Introduction to Risk Parity and Budgeting (a review)

  1. Mark S. Rzepczynski

This treatise presents a complete introduction to the mathematics associated with risk parity and risk budgeting as a tool for portfolio management. Using extensive statistical simulations, the author is able to contrast Markowitz optimization techniques with the risk-budgeting approach. Concepts are applied to various asset classes to show the usefulness of this risk allocation technique.

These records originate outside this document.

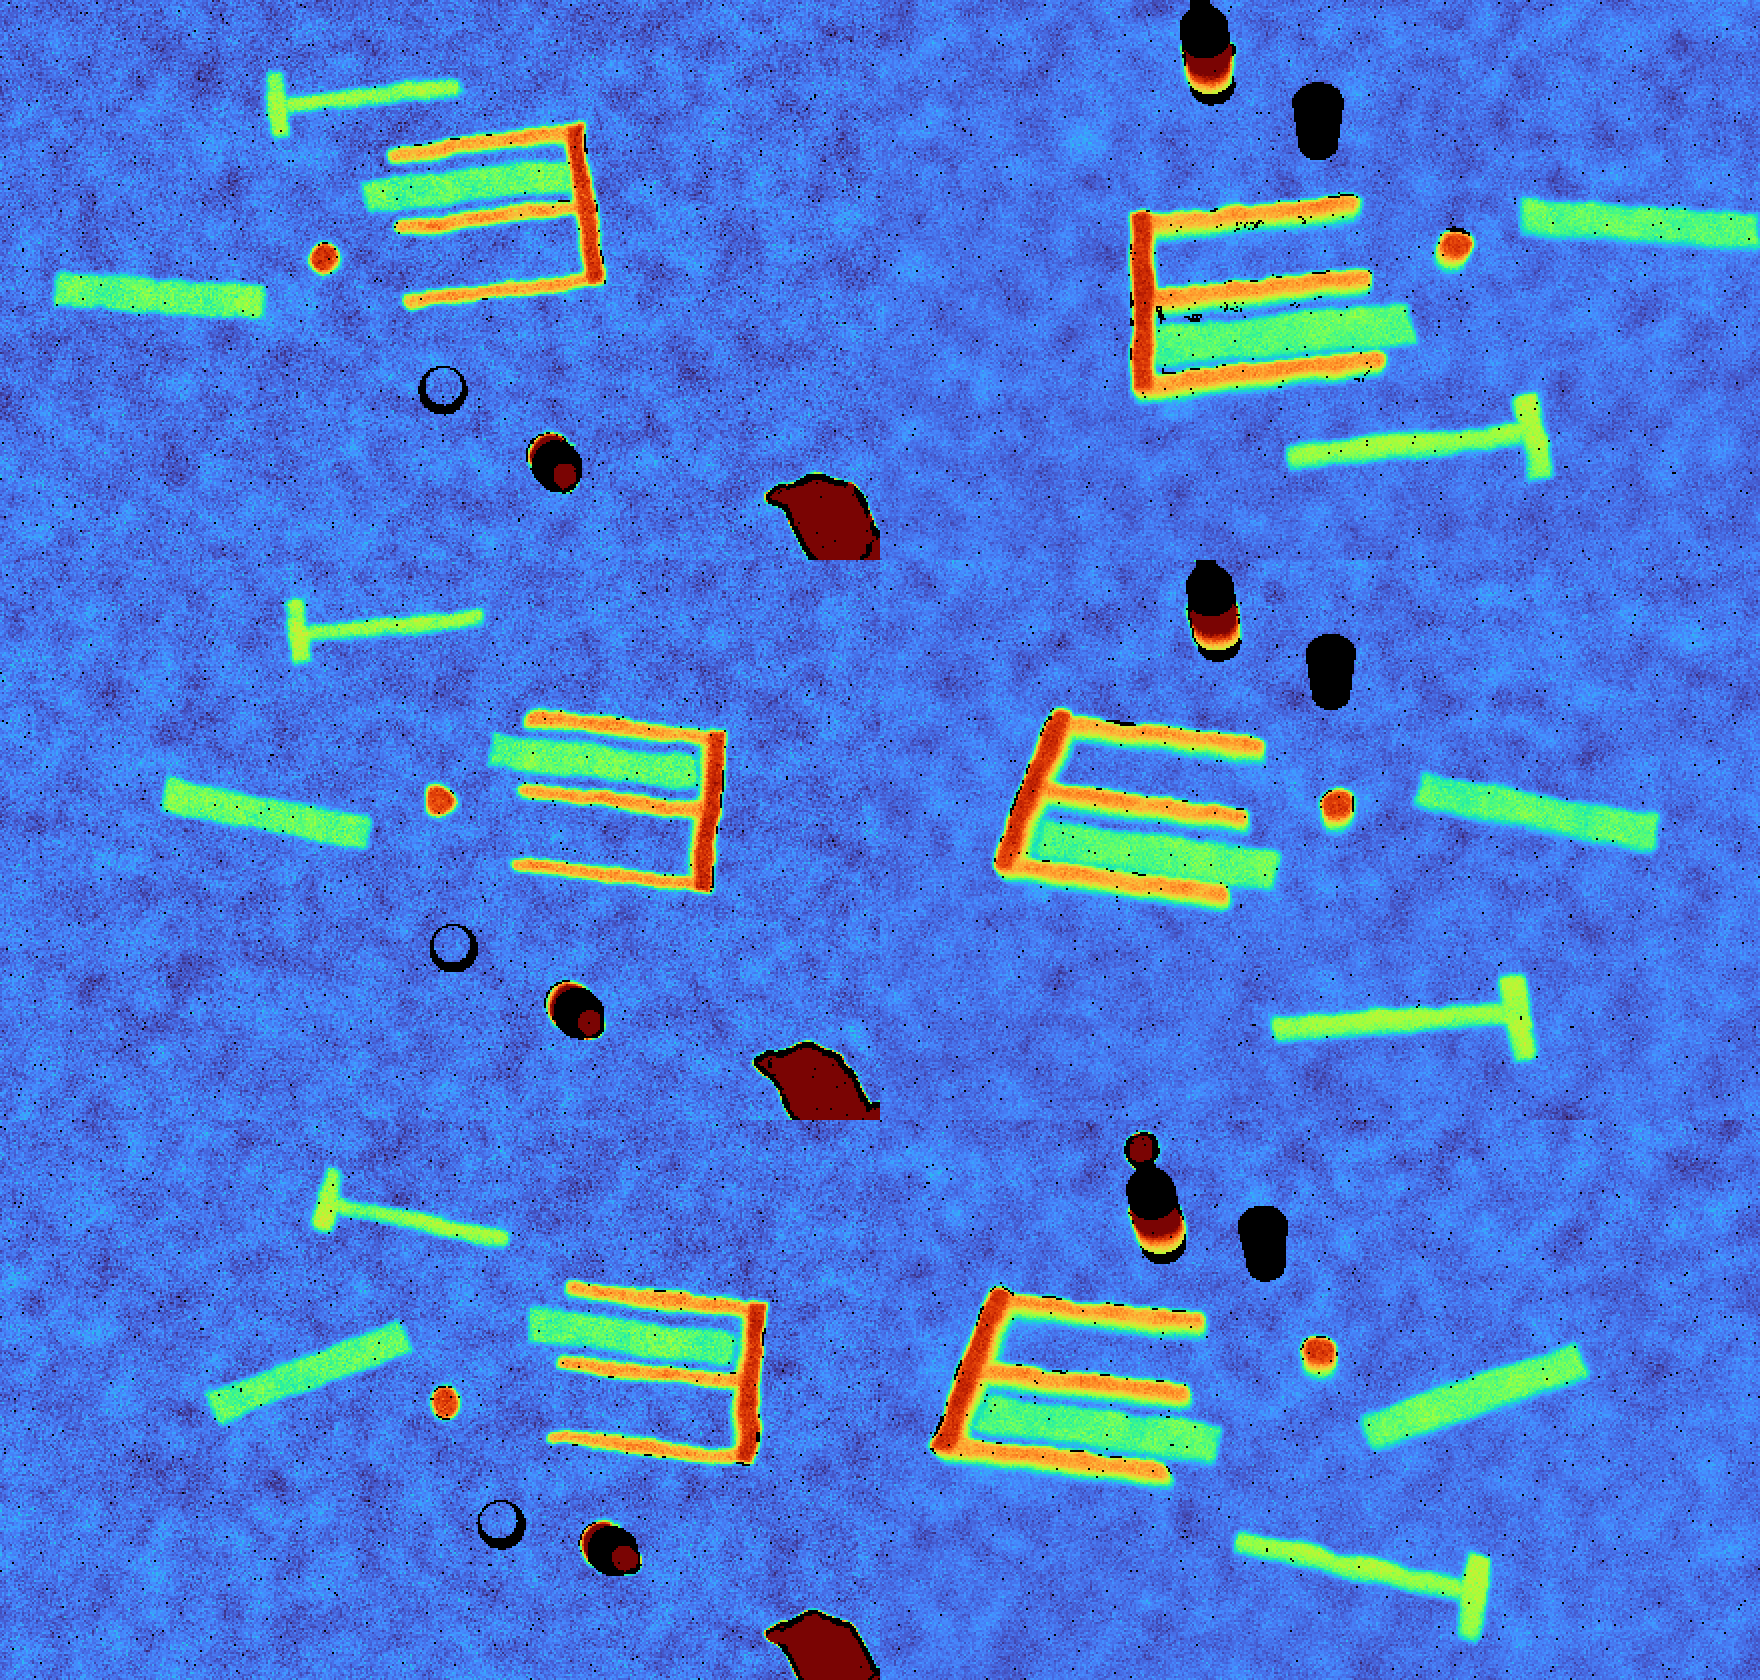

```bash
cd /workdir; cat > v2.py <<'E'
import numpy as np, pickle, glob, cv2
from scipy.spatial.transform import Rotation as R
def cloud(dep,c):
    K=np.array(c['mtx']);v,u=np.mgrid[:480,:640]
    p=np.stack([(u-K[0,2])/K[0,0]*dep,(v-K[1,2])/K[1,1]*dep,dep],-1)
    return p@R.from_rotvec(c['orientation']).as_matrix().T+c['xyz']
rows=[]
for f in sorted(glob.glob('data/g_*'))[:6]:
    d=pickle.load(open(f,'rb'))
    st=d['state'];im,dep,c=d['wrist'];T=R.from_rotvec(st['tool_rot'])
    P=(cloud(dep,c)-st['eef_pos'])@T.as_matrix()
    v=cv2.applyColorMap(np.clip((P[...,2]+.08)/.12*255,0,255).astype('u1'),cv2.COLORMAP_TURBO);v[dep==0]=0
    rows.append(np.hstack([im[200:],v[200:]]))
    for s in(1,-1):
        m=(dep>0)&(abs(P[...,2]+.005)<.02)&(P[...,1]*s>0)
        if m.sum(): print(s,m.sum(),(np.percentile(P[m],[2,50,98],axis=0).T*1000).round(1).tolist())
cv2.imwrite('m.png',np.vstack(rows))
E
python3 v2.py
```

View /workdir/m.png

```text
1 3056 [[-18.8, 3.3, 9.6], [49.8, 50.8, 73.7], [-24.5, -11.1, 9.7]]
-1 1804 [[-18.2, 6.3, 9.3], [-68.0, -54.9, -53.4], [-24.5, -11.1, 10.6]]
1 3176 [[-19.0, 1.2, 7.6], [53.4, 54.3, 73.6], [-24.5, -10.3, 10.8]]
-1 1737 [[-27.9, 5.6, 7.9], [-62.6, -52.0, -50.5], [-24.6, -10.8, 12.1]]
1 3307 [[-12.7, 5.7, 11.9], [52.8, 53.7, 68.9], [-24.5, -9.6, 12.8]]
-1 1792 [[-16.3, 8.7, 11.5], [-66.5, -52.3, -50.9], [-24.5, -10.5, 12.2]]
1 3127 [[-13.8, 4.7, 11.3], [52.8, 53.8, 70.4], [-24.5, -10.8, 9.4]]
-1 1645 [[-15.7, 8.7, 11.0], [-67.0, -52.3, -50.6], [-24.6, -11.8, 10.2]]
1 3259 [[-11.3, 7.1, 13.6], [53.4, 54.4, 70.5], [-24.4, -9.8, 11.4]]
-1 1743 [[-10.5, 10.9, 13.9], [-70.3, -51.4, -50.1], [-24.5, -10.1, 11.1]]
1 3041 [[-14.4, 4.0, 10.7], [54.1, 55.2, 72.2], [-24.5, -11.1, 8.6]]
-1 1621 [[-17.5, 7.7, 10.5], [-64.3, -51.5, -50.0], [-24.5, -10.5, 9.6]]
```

As a portfolio management tool, Markowitz optimization has disappointed most investment managers. Regardless of the theory’s elegance, it has not worked well in practice. The likelihood of realizing an efficient frontier with any optimized allocation in the real world is often quite low. The failures of this standard model approach have led to a search for alternative asset allocation solutions, such as risk budgeting. New allocation solutions may ultimately create true breakthroughs for portfolio management. Most innovations are fads that catch the attention of managers for only a short period; nevertheless, the industry needs to understand new techniques to separate what is useful from what may be a passing fancy.

The risk parity approach is viewed by a growing number of managers as a viable portfolio structuring alternative to older optimization methods. Until now, however, there has not been a comprehensive work on the subject. Risk parity started as a simple heuristic for forming “all-weather” portfolios across major asset classes but has been increasingly used and touted by money management firms as an approach to diversification and better portfolio construction. The risk parity approach has been marketed to attract investors who have been disappointed with some of the classic asset allocation approaches, such as the naive 60/40 equity/bond capital-weighted portfolio benchmark.

Risk-based portfolio alternatives performed particularly well during the financial crisis, when low-volatility, “safe” assets were preferred. With the strong equity performance over the past few years, however, the glamour of a risk parity strategy that allocates away from high-volatility equities in favor of bonds has faded. Asset allocation solutions fitted to the recent past, however, are likely to be the failures of tomorrow. They certainly will not be successful in all environments. Hence, there is a strong need to understand the fundamentals of this approach and its potential pitfalls.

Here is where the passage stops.